When I was an undergraduate at Loras College, we asked our ethics professor about when life began. From a purely natural law ethics perspective, because of twinning, human life cannot begin until gastrulation. Gastrulation is also the point at which cross species fertilizations fail (if you took a human egg and dog sperm, it would grow until that point - I challenge anyone who says such an abomination has a human soul) and it is also the point where the genes of the father fully participate in the development of the child. I was not who I am until my father's genes were as strong as my mother's in my growth. Until then, I was an egg with my father's code "tagging along" getting set up for the begining of life.For more information on Gastrulation, see the Encyclopedia Britannica's entry (the Macropedia) on sexual reproduction and then follow the footnotes to real embryology texts.

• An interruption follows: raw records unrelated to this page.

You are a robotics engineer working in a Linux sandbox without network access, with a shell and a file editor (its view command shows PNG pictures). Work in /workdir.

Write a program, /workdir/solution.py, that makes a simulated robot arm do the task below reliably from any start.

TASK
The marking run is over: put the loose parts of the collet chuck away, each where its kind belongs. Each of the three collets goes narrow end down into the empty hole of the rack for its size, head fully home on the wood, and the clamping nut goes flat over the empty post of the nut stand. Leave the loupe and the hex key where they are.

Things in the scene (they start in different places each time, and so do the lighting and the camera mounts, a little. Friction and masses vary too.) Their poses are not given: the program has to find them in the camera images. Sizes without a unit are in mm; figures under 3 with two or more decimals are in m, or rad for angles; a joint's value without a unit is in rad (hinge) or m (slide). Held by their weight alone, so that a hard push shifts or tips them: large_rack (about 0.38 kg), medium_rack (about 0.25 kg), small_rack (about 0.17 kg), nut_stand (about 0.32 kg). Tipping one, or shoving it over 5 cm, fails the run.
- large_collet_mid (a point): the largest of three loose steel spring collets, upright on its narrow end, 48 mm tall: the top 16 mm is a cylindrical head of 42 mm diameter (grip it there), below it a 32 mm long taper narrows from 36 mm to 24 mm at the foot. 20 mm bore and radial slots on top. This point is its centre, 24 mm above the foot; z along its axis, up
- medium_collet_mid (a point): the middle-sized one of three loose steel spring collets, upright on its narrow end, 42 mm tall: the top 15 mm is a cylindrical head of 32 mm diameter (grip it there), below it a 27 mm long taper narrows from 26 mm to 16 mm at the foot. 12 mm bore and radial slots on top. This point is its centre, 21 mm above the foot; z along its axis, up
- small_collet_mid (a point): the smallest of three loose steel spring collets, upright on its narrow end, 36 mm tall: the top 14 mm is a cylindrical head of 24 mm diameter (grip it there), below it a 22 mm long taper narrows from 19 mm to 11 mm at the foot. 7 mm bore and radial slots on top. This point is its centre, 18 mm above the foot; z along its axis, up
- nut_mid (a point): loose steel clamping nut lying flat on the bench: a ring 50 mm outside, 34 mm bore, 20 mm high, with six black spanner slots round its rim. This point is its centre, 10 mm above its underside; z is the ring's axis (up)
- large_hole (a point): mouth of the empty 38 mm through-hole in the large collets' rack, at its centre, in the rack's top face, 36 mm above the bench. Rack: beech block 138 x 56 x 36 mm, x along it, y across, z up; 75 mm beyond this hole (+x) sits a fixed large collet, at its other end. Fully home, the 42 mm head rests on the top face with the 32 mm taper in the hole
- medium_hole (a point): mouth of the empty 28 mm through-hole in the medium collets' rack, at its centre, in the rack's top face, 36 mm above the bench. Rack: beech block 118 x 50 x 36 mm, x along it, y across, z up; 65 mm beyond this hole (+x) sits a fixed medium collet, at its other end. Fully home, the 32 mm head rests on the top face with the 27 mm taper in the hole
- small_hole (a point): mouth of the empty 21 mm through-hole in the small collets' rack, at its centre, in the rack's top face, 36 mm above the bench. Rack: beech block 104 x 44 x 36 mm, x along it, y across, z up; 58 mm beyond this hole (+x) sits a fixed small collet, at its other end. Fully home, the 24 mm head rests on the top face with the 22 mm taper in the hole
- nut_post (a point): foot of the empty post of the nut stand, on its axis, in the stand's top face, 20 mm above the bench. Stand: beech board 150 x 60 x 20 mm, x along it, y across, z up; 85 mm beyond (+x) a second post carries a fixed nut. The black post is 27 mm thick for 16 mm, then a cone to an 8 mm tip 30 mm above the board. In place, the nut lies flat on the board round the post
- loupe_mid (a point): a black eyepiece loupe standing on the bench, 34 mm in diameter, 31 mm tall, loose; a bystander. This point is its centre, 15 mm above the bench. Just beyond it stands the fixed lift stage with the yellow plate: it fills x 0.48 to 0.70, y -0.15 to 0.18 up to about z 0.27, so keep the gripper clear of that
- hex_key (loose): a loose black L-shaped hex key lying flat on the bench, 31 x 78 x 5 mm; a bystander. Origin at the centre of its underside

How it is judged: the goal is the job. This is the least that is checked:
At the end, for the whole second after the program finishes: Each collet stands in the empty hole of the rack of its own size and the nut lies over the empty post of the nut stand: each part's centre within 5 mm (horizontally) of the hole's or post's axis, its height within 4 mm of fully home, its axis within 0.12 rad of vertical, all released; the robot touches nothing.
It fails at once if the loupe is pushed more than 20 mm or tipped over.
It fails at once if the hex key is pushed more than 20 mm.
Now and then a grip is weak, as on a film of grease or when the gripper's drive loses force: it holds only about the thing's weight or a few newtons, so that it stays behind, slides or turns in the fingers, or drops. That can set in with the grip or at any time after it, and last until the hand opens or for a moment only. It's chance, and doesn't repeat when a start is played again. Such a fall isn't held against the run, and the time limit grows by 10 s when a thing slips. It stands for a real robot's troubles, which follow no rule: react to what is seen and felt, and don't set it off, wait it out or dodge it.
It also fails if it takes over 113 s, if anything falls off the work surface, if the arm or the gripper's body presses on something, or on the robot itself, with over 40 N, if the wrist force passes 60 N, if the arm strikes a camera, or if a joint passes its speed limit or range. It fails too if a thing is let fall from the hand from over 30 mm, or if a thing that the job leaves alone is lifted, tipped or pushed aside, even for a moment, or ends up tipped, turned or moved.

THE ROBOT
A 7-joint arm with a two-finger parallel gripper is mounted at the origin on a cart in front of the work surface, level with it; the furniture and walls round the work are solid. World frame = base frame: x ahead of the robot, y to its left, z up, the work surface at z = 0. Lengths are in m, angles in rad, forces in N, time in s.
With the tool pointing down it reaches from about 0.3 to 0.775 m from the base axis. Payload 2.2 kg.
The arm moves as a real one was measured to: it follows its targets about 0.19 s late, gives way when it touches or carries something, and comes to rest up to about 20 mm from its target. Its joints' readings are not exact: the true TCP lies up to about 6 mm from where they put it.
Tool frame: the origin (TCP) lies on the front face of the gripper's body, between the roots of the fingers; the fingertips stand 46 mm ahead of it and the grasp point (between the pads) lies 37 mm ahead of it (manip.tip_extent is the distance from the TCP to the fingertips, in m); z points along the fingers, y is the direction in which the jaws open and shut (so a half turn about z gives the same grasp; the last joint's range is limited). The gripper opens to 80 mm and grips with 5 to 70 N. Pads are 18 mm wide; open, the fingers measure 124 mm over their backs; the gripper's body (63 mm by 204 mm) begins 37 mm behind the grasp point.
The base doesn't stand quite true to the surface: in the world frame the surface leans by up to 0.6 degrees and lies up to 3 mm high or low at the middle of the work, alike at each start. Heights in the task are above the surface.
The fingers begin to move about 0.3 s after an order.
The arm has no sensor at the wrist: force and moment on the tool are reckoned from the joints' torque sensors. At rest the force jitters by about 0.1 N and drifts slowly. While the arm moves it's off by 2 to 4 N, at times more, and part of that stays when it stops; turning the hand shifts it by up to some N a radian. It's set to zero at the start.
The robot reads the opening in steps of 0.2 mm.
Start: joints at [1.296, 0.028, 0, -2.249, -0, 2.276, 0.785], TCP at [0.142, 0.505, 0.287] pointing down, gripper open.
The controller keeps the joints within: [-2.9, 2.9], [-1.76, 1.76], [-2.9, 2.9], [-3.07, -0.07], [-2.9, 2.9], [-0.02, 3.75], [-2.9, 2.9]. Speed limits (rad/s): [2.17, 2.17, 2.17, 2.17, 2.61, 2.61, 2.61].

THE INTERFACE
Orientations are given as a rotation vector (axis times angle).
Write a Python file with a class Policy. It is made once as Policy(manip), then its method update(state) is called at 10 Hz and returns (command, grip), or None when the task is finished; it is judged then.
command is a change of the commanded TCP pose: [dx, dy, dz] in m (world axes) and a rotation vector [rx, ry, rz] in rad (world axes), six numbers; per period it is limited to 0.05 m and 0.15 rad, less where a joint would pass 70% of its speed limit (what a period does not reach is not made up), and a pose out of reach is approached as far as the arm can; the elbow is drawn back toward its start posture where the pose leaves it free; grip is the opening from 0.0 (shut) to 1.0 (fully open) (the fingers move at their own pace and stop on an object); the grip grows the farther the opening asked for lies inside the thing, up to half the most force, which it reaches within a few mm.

Now, the Catholic Church has an opportunity to return to the genesis of Catholic reproductive theology by abandoning the cult of the blastocyst and focus on our traditional opposition to Eugenics. Eugenics was an attempt to improve the white race and the church fought it, especially mandatory sterilization of the "feeble minded." If stem cell research is part of a program to weed out or alter the "defective" then its roots in eugenics are obvious. However, if it is about relieving pain, then the objections melt away, provided one knows his or her embryology.

The fate of the soul and the body are intertwined. Put another way, the actions of the body demonstrate the existence of the soul. We know that when death occurs the soul has moved on. Using the same logic, we know that when development occurs, the soul is present. We know that development starts at gastrulation. As moralists, we must take what science has to say very seriously. I would dispute what you say about not knowing when ensoulment occurs. Prior to Humanae Vitae, which I view as an attempt at branding Catholic identity, Catholic theologians were pretty clear that the soul was not present at fertilization. Theologians and bioethicists should reject papal encroachment and go with the facts.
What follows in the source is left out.